Отражение пьяно размазывало слезы по щекам, а Даша вспомнила серый и тяжелый рассвет. Постепенно, как это бывает при получении новой роли, когда ты входишь в другого человека, в Даше проросли прежние тоска и безразличие, и она почувствовала – мрачное небо так давит на голову, что хочется засунуть ее под холодную воду.

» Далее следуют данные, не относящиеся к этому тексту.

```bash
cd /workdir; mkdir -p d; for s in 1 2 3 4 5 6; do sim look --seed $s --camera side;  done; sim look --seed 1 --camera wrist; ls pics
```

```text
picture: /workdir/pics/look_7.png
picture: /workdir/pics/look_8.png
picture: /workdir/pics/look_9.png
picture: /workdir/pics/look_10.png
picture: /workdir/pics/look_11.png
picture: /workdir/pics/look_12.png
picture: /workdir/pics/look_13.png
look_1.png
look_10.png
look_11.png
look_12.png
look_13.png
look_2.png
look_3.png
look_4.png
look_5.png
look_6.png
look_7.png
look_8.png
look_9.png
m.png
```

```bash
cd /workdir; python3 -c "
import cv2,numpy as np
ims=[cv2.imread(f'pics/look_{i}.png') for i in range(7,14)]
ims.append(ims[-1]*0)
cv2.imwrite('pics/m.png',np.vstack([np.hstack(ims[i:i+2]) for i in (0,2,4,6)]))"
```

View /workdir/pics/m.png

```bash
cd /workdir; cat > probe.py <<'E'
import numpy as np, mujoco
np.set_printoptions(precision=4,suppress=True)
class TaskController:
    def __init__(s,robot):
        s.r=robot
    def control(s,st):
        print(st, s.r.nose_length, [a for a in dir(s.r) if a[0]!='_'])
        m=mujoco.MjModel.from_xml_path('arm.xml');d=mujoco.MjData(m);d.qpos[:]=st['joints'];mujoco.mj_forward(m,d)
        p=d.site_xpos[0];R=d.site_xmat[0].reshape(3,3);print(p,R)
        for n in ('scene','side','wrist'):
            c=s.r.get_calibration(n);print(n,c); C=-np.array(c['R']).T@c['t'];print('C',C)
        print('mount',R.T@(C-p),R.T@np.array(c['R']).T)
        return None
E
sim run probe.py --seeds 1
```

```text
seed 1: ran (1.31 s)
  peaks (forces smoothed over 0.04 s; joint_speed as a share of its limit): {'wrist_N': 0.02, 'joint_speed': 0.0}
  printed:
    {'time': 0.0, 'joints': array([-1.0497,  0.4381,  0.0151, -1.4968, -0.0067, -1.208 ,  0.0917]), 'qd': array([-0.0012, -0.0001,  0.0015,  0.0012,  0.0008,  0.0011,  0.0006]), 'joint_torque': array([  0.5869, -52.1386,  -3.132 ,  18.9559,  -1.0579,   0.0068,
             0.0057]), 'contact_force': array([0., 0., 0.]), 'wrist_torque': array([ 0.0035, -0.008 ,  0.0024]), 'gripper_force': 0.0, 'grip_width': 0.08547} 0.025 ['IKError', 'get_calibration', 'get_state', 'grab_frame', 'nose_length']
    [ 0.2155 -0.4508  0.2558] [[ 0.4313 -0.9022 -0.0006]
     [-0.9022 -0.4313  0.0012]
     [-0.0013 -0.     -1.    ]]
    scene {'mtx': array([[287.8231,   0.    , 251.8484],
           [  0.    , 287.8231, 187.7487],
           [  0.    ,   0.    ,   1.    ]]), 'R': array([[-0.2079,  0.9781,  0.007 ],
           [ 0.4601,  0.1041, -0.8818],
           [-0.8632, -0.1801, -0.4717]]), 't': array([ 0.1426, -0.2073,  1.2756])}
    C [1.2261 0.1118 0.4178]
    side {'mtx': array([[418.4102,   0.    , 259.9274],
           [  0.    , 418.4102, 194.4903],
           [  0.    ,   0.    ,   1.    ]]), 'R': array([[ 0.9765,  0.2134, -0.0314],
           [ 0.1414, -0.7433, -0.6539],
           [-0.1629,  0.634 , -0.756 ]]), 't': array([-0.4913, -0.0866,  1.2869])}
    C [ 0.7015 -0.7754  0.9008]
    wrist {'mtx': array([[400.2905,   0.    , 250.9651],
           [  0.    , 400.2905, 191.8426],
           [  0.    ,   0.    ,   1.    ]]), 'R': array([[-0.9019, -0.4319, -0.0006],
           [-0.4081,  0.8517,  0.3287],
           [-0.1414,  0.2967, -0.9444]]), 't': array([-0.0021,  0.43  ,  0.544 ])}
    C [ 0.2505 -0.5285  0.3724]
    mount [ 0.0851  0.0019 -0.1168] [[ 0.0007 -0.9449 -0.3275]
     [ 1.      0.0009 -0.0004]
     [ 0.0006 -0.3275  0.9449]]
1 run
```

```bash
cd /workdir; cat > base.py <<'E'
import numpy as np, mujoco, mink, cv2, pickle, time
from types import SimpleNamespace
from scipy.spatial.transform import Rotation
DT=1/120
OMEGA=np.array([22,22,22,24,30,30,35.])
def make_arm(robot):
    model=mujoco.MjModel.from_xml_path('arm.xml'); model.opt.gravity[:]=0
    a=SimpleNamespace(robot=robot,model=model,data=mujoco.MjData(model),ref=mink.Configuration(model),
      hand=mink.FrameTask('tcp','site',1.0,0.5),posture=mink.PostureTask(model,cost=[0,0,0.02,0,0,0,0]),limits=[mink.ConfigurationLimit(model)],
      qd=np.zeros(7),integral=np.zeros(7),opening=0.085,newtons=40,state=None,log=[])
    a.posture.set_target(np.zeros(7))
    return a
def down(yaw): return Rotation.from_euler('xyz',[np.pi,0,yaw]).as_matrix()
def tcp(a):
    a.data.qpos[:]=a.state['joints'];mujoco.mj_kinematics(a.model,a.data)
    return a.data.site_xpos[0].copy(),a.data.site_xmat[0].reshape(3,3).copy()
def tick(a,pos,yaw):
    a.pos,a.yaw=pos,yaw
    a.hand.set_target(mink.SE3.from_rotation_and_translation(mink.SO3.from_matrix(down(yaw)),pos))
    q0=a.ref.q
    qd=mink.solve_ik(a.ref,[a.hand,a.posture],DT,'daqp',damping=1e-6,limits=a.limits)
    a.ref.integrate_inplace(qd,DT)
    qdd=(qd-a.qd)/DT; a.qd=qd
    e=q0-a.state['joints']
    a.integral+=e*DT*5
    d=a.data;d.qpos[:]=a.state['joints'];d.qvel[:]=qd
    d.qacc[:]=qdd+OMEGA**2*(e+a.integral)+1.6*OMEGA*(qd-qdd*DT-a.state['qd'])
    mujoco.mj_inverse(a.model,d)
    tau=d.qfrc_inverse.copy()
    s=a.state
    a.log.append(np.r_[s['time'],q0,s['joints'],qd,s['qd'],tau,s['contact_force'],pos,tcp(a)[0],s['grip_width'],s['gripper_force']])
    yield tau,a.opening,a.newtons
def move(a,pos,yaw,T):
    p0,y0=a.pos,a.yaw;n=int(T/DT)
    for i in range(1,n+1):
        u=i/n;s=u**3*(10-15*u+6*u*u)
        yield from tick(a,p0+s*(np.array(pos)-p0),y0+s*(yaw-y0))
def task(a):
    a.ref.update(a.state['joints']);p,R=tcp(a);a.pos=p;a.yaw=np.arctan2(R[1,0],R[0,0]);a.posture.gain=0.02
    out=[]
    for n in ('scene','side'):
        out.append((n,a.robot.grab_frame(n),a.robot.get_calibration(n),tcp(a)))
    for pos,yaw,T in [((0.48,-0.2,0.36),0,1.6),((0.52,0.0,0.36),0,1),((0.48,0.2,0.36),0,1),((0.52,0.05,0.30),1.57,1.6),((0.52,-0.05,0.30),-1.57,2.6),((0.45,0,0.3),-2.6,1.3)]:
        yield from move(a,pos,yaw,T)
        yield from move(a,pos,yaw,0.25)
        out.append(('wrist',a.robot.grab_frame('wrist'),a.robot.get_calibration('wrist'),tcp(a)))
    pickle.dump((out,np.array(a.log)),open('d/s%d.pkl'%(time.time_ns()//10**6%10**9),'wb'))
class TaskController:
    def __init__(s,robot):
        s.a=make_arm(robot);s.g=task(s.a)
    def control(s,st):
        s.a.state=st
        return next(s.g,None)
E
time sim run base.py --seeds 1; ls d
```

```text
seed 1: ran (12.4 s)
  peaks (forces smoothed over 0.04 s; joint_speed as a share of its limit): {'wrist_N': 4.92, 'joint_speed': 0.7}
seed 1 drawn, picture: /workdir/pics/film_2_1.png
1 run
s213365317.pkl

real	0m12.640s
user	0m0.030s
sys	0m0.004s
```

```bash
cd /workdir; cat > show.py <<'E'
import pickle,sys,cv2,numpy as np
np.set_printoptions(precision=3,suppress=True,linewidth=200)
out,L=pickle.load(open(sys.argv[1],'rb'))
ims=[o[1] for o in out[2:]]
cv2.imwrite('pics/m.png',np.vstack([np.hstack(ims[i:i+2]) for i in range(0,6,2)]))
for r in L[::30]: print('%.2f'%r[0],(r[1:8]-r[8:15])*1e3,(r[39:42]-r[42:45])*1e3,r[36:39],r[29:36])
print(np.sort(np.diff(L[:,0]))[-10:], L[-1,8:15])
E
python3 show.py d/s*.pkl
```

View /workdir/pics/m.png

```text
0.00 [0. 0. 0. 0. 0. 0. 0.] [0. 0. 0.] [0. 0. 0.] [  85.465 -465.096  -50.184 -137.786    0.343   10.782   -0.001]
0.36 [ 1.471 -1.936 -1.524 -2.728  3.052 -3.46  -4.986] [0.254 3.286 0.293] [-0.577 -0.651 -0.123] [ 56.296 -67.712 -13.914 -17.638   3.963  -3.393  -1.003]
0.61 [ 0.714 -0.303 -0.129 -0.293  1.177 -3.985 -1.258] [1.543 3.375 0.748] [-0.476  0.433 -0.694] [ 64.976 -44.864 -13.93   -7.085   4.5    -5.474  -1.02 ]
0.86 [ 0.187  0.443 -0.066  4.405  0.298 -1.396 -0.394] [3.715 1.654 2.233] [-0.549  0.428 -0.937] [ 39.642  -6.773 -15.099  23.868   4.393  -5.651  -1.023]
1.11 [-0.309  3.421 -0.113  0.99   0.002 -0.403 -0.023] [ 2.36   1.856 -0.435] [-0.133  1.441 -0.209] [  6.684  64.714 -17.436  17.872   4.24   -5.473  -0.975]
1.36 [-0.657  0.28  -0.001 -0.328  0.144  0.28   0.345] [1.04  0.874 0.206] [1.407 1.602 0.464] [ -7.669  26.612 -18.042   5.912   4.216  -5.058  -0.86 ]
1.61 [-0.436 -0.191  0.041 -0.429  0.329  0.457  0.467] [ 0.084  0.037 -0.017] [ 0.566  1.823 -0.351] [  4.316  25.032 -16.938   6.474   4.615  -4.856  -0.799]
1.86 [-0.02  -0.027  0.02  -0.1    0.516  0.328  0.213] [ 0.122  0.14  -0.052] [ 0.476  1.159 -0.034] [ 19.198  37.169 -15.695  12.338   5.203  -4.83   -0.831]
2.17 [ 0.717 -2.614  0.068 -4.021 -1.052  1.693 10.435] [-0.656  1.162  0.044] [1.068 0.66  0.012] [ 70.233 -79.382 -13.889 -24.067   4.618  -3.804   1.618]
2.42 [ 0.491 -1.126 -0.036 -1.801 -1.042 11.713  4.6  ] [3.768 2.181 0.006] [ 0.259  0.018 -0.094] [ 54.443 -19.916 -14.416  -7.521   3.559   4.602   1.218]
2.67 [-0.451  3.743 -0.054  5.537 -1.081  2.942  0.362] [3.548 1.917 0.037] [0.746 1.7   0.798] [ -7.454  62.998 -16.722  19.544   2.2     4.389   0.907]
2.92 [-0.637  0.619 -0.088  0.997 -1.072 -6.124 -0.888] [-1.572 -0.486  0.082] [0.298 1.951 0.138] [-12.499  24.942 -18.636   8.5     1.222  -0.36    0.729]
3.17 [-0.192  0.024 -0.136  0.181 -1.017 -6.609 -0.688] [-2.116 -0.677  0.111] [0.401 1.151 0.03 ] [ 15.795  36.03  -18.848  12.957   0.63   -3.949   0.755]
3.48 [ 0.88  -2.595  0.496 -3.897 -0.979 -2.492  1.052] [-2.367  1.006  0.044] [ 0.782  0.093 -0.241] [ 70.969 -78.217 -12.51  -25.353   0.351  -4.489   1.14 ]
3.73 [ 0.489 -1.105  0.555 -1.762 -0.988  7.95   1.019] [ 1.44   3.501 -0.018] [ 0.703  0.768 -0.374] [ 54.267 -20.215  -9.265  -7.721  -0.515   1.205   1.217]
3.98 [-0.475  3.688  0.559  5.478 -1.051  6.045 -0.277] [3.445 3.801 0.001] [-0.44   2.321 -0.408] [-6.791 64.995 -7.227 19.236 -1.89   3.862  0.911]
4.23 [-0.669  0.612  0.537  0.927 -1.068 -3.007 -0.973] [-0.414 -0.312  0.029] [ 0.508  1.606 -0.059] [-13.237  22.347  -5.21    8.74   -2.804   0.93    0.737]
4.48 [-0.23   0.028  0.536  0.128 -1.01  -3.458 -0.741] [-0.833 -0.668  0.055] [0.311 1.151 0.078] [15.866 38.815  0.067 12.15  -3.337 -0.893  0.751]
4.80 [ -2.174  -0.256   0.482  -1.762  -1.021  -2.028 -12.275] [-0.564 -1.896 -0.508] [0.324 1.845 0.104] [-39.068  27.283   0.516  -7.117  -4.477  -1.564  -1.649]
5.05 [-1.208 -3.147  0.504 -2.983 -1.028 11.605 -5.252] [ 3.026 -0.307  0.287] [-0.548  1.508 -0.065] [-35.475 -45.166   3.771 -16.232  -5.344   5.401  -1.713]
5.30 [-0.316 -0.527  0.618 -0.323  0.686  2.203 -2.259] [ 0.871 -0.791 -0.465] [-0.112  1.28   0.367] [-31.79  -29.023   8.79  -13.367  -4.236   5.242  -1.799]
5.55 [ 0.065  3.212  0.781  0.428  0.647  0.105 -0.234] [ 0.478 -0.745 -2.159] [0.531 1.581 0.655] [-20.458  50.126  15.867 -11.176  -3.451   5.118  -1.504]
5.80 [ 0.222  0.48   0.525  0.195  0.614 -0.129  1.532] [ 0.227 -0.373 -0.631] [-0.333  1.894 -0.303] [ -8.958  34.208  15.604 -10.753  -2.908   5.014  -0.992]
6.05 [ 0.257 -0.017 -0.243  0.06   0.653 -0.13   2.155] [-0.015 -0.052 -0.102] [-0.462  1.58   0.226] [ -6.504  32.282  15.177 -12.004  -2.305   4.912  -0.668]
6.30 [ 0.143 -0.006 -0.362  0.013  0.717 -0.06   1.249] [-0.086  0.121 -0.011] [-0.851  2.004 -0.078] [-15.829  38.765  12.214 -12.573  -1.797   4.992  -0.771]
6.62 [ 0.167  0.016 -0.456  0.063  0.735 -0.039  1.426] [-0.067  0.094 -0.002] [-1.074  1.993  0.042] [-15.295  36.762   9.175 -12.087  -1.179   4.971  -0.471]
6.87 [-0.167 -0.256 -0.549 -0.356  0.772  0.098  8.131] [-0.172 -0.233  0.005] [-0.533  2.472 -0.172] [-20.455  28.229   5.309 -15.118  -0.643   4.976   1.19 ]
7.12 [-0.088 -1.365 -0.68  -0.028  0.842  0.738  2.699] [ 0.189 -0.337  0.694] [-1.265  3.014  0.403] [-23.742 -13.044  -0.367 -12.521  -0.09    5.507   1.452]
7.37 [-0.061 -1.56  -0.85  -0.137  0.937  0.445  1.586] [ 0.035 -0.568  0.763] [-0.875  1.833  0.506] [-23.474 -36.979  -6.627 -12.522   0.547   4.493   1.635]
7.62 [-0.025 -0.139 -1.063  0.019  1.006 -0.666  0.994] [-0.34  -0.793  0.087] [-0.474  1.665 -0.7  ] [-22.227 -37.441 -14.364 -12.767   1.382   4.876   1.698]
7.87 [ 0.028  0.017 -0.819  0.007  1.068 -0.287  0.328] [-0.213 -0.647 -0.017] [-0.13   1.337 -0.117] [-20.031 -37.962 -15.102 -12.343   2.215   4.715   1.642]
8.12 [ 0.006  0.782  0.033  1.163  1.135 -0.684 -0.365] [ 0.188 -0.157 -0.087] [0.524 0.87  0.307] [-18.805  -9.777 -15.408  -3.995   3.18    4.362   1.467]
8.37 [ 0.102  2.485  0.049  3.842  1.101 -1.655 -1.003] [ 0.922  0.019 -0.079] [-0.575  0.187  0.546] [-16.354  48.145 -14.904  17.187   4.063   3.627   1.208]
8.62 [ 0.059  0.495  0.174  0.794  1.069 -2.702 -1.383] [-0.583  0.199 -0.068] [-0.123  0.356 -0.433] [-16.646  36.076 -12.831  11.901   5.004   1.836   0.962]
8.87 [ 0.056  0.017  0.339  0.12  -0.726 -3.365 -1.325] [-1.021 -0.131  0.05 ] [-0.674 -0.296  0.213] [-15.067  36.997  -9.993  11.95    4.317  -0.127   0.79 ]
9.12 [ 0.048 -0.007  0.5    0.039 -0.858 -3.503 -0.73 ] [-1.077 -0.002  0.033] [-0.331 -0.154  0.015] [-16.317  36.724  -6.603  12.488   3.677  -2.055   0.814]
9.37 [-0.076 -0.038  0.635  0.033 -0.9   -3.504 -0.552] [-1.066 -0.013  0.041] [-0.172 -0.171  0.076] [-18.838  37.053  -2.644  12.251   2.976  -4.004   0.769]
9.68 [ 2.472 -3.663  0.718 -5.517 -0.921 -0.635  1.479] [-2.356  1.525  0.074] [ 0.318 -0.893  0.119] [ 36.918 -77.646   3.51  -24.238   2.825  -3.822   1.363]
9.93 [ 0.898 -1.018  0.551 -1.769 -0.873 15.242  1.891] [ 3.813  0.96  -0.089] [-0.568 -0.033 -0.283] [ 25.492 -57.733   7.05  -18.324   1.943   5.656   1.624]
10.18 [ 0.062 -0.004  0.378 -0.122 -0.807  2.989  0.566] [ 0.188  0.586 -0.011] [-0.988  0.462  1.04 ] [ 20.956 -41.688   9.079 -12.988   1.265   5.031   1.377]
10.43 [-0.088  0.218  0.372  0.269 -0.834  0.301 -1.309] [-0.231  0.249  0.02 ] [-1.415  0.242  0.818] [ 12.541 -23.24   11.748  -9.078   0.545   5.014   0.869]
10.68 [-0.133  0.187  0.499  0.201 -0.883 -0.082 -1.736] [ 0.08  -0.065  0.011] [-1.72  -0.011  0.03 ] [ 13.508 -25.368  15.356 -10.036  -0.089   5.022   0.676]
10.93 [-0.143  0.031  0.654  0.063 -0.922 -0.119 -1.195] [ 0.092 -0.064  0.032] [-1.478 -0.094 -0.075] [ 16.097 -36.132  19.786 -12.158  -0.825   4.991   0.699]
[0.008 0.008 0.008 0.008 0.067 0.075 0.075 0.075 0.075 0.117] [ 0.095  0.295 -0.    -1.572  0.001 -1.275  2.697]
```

Она бы так и сделала, но лень опутала все тело. Ее усилий хватило только на то, чтобы убрать со стола на пол пустую бутылку водки. Бутылка упала и покатилась. Даша проследила за ней и наткнулась взглядом на Катькиного зайца. Привычные слезы покатились из глаз.
– Почему это так, – от размазанной туши защипало в глазах, – все куда-то уходит – близкие, время, друзья, жизнь… Пишем письма, пьем кофе, встречаемся, переливаем из пустого в порожнее, а проснешься утром с тяжелой головой и поймешь – уходит. Раньше казалось, лучшее – впереди! Это не так.
Отражение молча покачало головой – все правильно, попробуй, поспорь.
– У всех, наверное, так, – бежим куда-то вдаль сломя голову, пропускаем все, что рядом. Вот наступит завтра!.. Ну и наступило, и что? Что изменилось?
– Только я постарела, – отражение глумливо хихикнуло, – да размеры изменились… Домечталась! Дочки нет, ролей нет, мужа тоже.
– Лет пять назад еще оставались слабые шансы. – Даша неуверенным движением попыталась расчесать волосы. – Теперь, похоже, и они сменили дислокацию. А ведь вспомнить…
Как было ей не помнить? На учебные просмотры сбегался весь институт. Ни у кого не было сомнений в будущей карьере – Даше пророчили блистательный успех и в театре, и в кино. Походка – попробуй, не оглянись! Волосы – реклама лучшего шампуня! На талию равнялся стандарт.
– Погляди на меня теперь… Зеркало протирать не стоит – смазанный фокус в пыли!
Расческа запуталась в химии. Рука судорожно рвала кусочек пластмассы.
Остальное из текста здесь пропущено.